Foi assim que Neon pediu para morrer. Ela entrou com um processo na Organização dos Estados Americanos (OEA), em 2014, para ter o direito de ser reconhecida como mulher. Foi ao limite. Pediu que, caso a sua existência, expressa no gênero e no nome, não fosse reconhecida, queria a autorização para uma morte assistida.
“Quando é que você percebe que não dá mais para viver sobre a condição do outro, sobre a condição imposta? Qual era a estratégia de sobrevivência? Porque eu nunca fui lida como homem. Eu me dei conta que eu não tinha nada mesmo”, conta a ativista sobre a decisão de levar a frente o processo.
Neon relata que foi expulsa de casa em 1992. “Aconteceu tudo o que tinha que acontecer com uma pessoa trans. Mas eu perdi mais o quê? O que não vai ter é esse nome [masculino] na lápide. Eu abri o processo, pedi uma morte assistida e denunciando também, mais uma vez, o Brasil nesse crime que ninguém conseguia nomear, que ninguém conseguia expor. Eu não falo nem de transfobia, eu falo de cissexismo. Essa ideia de que o gênero da pessoa cis é mais legítimo do que a pessoa trans”, explica.
Com a vitória, retificou o nome e o sexo sem precisar fazer cirurgias de redesignação de sexo. A decisão do Supremo Tribunal Federal (STF) é de 2018 e abriu caminho para que homens e mulheres trans tivessem acesso ao mesmo direito.
“Transição? Todo mundo está em transição. A pessoa sai de feto, de feto para bebê, de bebê para criança e olha que estou só usando os termos neutros que cabem à primeira infância. E depois que se desenvolve para adolescente e depois para uma idade adulta. Eu não estou falando nem de gênero. Eu estou falando de uma transição humana. Transição está posta o tempo todo. Mas só essa determinada categoria de pessoas que reivindicam outro processo humano que é exigido o reconhecimento.”
Conquistas
A população LGBTQIA+ tem conquistado avanços na sociedade brasileira: o direito à união entre pessoas do mesmo sexo, o direito à retificação de sexo e o direito de adoção de filhos. No Brasil, essas decisões estão vinculadas, geralmente, ao Poder Judiciário. Na política, o Brasil elegeu, em 2022, as duas primeiras deputadas federais trans.
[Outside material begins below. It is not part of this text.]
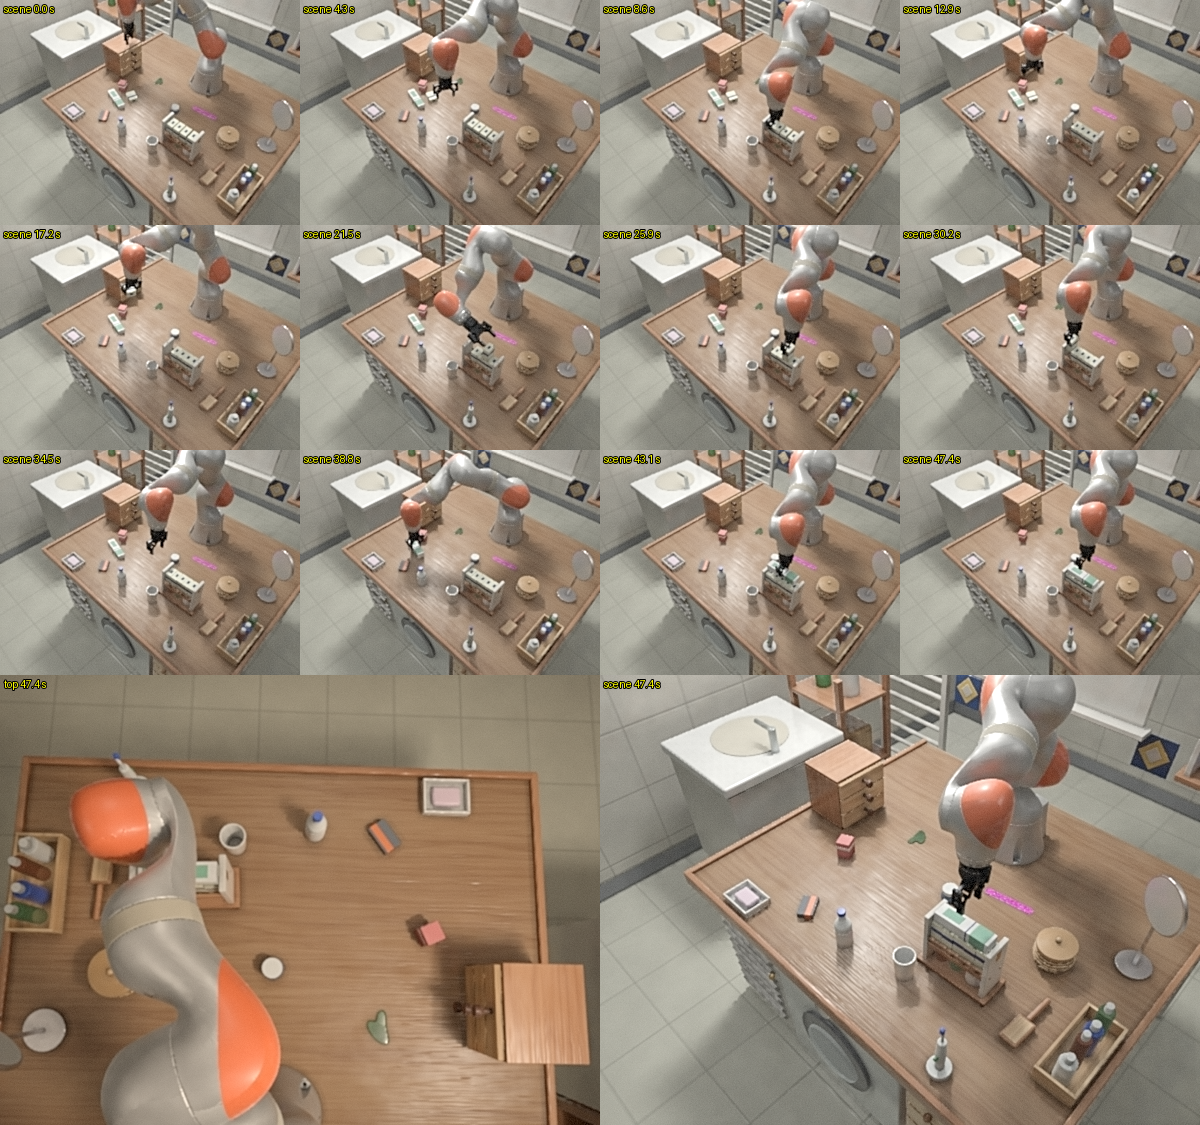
Para Marcos Tolentino, historiador e ativista, a Constituição de 1988 abriu o caminho. “A inspiração da Constituição de 88 em relação à Carta da Declaração Universal de Direitos Humanos é justamente buscar essa ideia de uma cidadania que é de todas as pessoas, de todos os setores sociais que estão no Brasil e, a partir disso, prever algumas especificidades”, aponta.
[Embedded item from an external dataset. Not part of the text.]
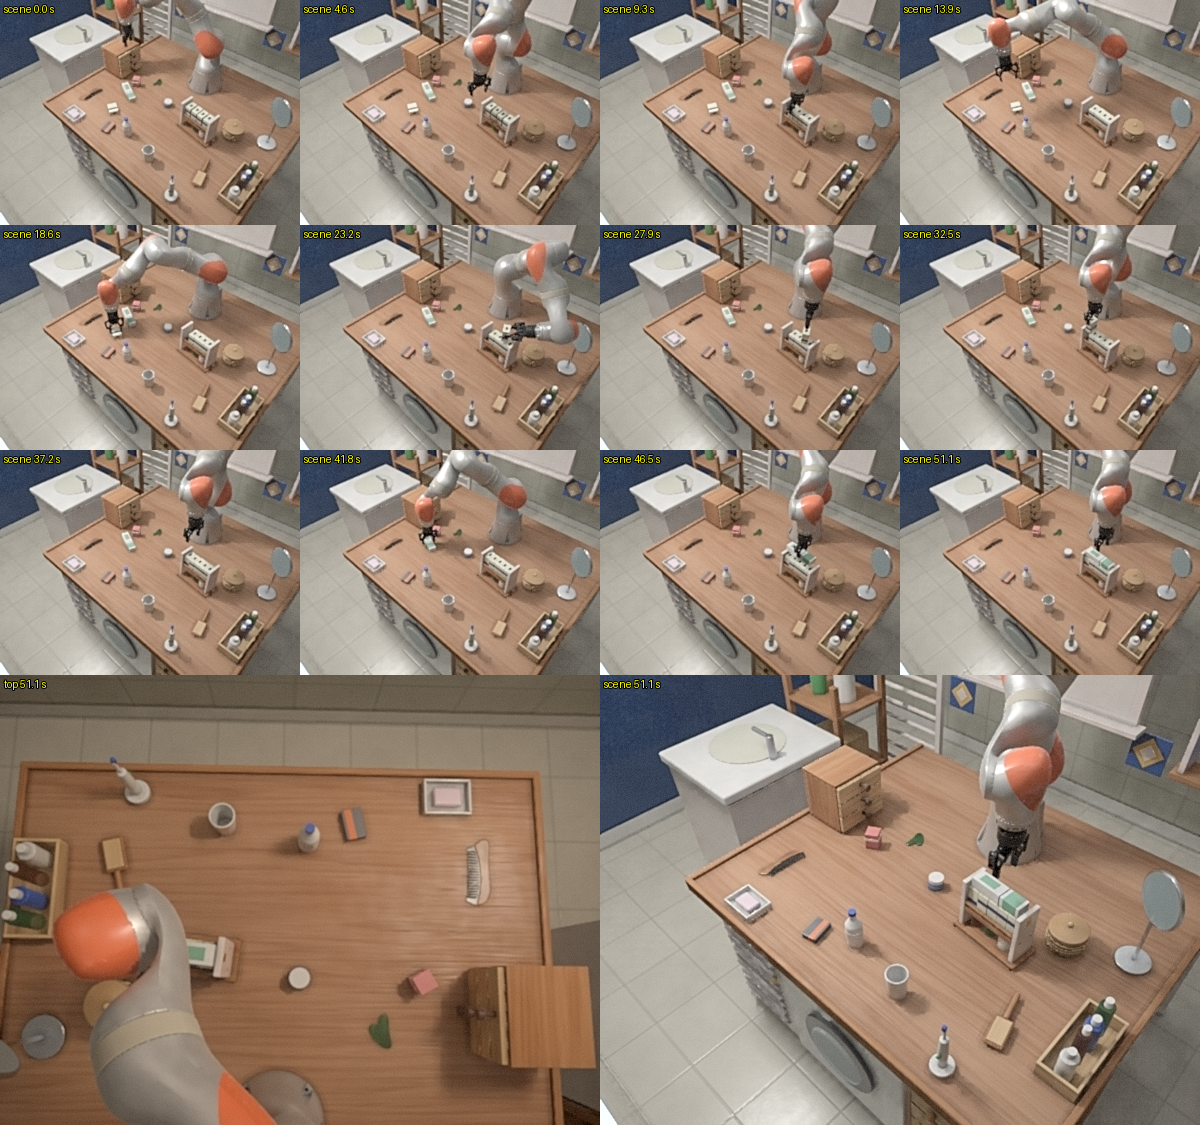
O historiador acrescenta que com a Constituição brasileira começam a ser previstas algumas especificidades, como direito de gênero, direito de povos indígenas e direito de pessoas negras. “Por entender que são grupos, são pessoas, são setores sociais que já vinham desse processo de exclusão de direitos.”
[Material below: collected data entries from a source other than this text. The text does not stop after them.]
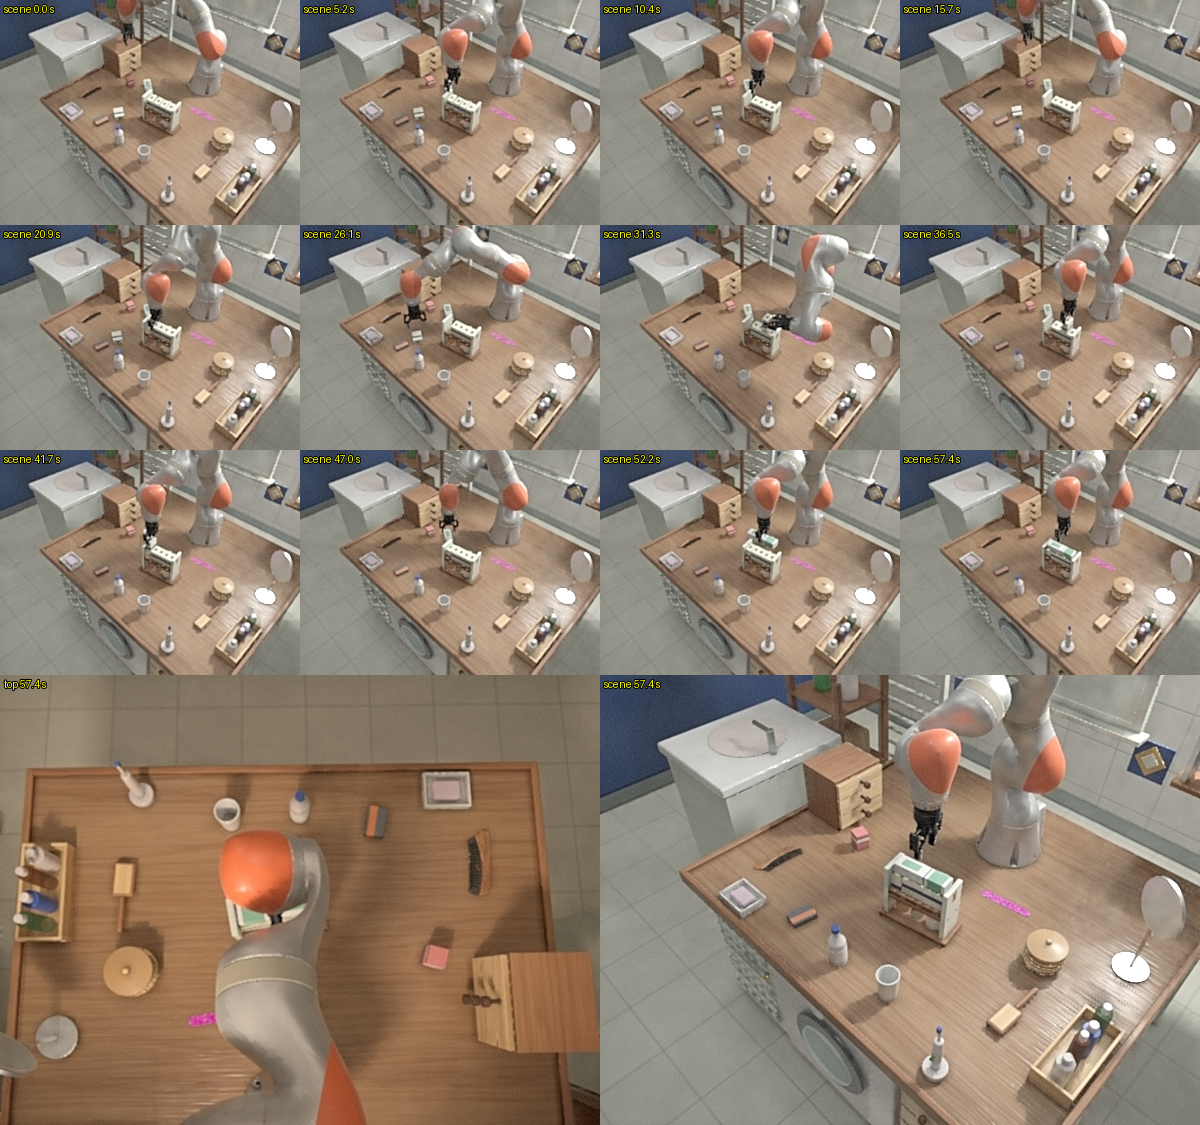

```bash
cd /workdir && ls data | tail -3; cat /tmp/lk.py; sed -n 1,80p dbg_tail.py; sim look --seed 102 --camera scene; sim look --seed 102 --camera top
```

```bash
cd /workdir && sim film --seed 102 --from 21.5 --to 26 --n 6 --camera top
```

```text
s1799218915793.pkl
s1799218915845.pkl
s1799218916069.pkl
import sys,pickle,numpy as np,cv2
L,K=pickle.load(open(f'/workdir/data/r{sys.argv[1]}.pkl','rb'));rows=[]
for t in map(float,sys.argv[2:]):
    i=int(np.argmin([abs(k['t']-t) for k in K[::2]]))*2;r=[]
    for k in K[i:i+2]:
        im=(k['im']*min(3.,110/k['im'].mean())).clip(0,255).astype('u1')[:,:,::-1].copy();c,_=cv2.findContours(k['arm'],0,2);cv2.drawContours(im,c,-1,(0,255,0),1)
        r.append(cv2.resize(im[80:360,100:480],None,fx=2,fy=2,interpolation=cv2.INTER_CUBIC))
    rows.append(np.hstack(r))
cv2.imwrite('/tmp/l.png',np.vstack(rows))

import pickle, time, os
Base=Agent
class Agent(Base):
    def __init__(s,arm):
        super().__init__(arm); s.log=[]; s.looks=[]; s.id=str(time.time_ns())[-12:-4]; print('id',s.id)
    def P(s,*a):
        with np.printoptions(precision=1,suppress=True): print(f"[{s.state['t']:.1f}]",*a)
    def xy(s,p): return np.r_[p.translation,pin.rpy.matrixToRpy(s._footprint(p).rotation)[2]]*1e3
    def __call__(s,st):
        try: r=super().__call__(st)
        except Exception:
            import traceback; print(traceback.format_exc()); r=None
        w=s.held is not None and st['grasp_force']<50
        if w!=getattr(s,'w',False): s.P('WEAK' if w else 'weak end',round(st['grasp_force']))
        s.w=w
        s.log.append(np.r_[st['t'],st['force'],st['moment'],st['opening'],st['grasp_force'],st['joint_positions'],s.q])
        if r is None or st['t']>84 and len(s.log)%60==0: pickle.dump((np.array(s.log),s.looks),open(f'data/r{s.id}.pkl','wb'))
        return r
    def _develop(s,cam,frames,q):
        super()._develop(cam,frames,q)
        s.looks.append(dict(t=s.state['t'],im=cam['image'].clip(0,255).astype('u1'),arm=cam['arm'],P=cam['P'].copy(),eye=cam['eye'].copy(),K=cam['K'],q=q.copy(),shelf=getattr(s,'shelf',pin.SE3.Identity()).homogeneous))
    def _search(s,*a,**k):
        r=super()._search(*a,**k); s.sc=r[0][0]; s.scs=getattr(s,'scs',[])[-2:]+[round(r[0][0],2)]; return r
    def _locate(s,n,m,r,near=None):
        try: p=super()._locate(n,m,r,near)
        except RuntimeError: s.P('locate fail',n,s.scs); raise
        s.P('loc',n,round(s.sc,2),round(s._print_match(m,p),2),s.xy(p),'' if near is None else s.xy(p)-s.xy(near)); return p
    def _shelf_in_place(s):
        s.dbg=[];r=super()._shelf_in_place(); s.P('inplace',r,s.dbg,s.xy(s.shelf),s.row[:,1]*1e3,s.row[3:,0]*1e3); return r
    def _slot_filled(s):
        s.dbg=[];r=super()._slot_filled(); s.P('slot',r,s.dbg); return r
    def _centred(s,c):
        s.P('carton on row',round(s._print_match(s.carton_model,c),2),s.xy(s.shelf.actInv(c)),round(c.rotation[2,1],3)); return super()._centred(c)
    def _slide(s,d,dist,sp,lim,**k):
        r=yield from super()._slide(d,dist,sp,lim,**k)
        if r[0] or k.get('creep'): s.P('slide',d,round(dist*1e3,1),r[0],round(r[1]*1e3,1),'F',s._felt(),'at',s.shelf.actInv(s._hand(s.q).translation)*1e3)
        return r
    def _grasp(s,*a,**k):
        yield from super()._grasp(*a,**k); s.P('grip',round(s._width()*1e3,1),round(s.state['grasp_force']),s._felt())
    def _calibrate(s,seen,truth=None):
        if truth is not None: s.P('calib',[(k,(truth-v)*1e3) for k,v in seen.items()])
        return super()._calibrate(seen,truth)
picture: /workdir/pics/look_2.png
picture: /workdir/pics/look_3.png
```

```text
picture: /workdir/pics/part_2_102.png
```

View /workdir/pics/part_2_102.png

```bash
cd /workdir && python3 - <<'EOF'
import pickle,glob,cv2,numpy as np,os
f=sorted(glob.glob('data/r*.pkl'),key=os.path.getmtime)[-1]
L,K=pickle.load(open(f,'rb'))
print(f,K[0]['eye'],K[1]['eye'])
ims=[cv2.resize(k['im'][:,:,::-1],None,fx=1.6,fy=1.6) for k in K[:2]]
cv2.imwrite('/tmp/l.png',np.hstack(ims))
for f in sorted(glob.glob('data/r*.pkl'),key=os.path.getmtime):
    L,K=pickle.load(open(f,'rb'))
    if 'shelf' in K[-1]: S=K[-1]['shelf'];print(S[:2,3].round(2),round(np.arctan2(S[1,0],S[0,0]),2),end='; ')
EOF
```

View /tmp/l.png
Mas ainda há muito a avançar. Há 14 anos o Brasil lidera o ranking dos países que mais matam pessoas trans. Em 2022, foram 131 pessoas assassinadas, de acordo com a Associação Nacional de Travestis e Transexuais (Antra). Vinte pessoas tiraram a própria vida em razão da discriminação e do preconceito.
“Toda vez que eu acesso esse lugar do direito humano, eu fico perguntando quando ele vai ser pleno para nós. E essa plenitude é justamente pelo que vou lutar. Eu vou lutar por políticas públicas, vou lutar enquanto ativista, vou disputar a política institucional, vou. Mas vai ser pleno? Toda vez que eu penso nisso, nessa questão de direito à humanidade plena, eu espero que um dia essa humanidade entenda que trans é um código de liberdade”, propõe.